I know exactly what they're thinking.

"Take the damned picture and let me go someplace else."

Posted by: BillT at November 7, 2008 09:03 AM

Maybe.

Normally I would be the last person in the world to post something like this. I posted it for a reason - all the outraged comments.

I expected (from the comments) that when I looked at the photos, I would hate it, or find it awful, or think it was disrespectful or anti-war as a lot of these things tend to be.

But when I looked at it, I didn't see that at all.

I think I actually saw exactly the artist was trying to portray: that in a war, soldiers go off to fight and the people back home (on both sides) put all this stuff on their backs.

This is my take, at least.

The anti-war folks turn them into mindless dupes or children or helpless victims or deranged psycho killers.

But we tend to turn them all into heroes, and they're really not that either. Some are. And some are shit-heads, Bill. You know that. And most are decent folks trying to do a tough job: I think better men and women than I am. People like us.

So maybe we should not put our emotions and thoughts and political beliefs on them, but remember that they have a million stories to tell.

I hope one day we hear them.

Posted by: Cassandra at November 7, 2008 09:33 AM

Those are eyes that see and have seen. Those are eyes that speak knowingly. I have seen those eyes!

As opposed to those eyes forever condemned to merely look...

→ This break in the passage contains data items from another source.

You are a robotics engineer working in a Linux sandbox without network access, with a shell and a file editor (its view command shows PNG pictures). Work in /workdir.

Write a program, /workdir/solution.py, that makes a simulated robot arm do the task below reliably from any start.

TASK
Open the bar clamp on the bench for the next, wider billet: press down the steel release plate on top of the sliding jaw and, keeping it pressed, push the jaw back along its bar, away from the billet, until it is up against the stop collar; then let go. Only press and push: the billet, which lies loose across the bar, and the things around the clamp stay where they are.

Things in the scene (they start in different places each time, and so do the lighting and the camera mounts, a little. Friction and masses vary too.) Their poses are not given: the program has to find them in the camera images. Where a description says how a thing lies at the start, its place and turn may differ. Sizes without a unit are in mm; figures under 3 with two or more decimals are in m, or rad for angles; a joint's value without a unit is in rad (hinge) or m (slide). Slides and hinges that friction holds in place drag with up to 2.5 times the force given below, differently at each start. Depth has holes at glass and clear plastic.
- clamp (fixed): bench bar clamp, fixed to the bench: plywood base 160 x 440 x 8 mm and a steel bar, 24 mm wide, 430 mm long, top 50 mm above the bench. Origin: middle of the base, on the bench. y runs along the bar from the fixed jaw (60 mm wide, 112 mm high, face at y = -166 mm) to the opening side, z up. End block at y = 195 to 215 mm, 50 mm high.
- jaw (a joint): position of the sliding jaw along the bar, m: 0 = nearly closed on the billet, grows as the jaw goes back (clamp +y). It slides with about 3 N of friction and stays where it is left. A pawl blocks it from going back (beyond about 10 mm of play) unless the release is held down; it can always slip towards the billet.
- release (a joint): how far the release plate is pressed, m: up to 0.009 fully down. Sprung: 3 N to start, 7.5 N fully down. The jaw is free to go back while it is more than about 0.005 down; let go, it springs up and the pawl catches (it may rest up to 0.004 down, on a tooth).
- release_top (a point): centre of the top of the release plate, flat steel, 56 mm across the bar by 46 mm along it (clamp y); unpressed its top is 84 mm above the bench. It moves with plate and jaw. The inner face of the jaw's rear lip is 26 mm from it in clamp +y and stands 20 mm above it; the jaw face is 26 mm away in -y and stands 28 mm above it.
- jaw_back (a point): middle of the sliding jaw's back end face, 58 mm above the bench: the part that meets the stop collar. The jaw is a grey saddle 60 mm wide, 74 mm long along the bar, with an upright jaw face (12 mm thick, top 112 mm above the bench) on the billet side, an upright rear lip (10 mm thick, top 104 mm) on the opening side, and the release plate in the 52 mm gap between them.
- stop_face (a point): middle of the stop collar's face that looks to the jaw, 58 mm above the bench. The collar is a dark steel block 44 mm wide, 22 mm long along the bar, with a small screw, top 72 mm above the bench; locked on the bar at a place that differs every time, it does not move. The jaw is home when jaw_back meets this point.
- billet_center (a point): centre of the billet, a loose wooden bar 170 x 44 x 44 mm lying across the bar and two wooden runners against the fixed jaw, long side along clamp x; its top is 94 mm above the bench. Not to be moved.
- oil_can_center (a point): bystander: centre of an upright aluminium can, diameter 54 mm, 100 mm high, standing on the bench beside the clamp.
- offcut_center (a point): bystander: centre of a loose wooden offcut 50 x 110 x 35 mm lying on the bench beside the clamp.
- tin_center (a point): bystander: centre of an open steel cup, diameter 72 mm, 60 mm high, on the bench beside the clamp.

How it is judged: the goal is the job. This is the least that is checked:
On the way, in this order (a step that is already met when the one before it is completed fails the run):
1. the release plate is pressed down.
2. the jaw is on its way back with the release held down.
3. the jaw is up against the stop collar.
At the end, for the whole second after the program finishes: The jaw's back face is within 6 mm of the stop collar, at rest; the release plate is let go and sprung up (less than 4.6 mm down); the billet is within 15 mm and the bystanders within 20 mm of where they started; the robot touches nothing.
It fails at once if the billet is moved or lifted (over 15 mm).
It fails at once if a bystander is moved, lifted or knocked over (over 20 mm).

Posted by: vet66 at November 7, 2008 09:41 AM

Despite your warning, I was still taken aback by the comments. It never fails to amaze me, even after the last few years of hate-filled rhetoric blasting away at every turn on tv and the radio, just now much of a visceral reaction people can have. Maybe it's the eternal optimist in me, or call it naive if you want. I just can't understand such hate. I understand strong feelings...I choke up every time I hear the national anthem, and I won't go into my reaction to those wonderful emotionally laden Budweiser commercials with the soldiers walking through the airport and everyone clapping. Oh man, do I get strong emotional reactions. I just don't get such visceral hate for someone you've never met.

Of course, my lack of understanding for that type of reaction is probably why I didn't get along with my high school lit teacher. How can anyone tell me what the unknown author of "Ode to a Grecian Urn" really meant? How can those people assume what the photographer was wanting to say with her pictures? Without talking with her, what are we supposed to take away from it other than our own thoughts and feelings?

I suppose that those reactions reflect much more the individuals own psyche then the photographers. And that is just plain sad, and a bit scary.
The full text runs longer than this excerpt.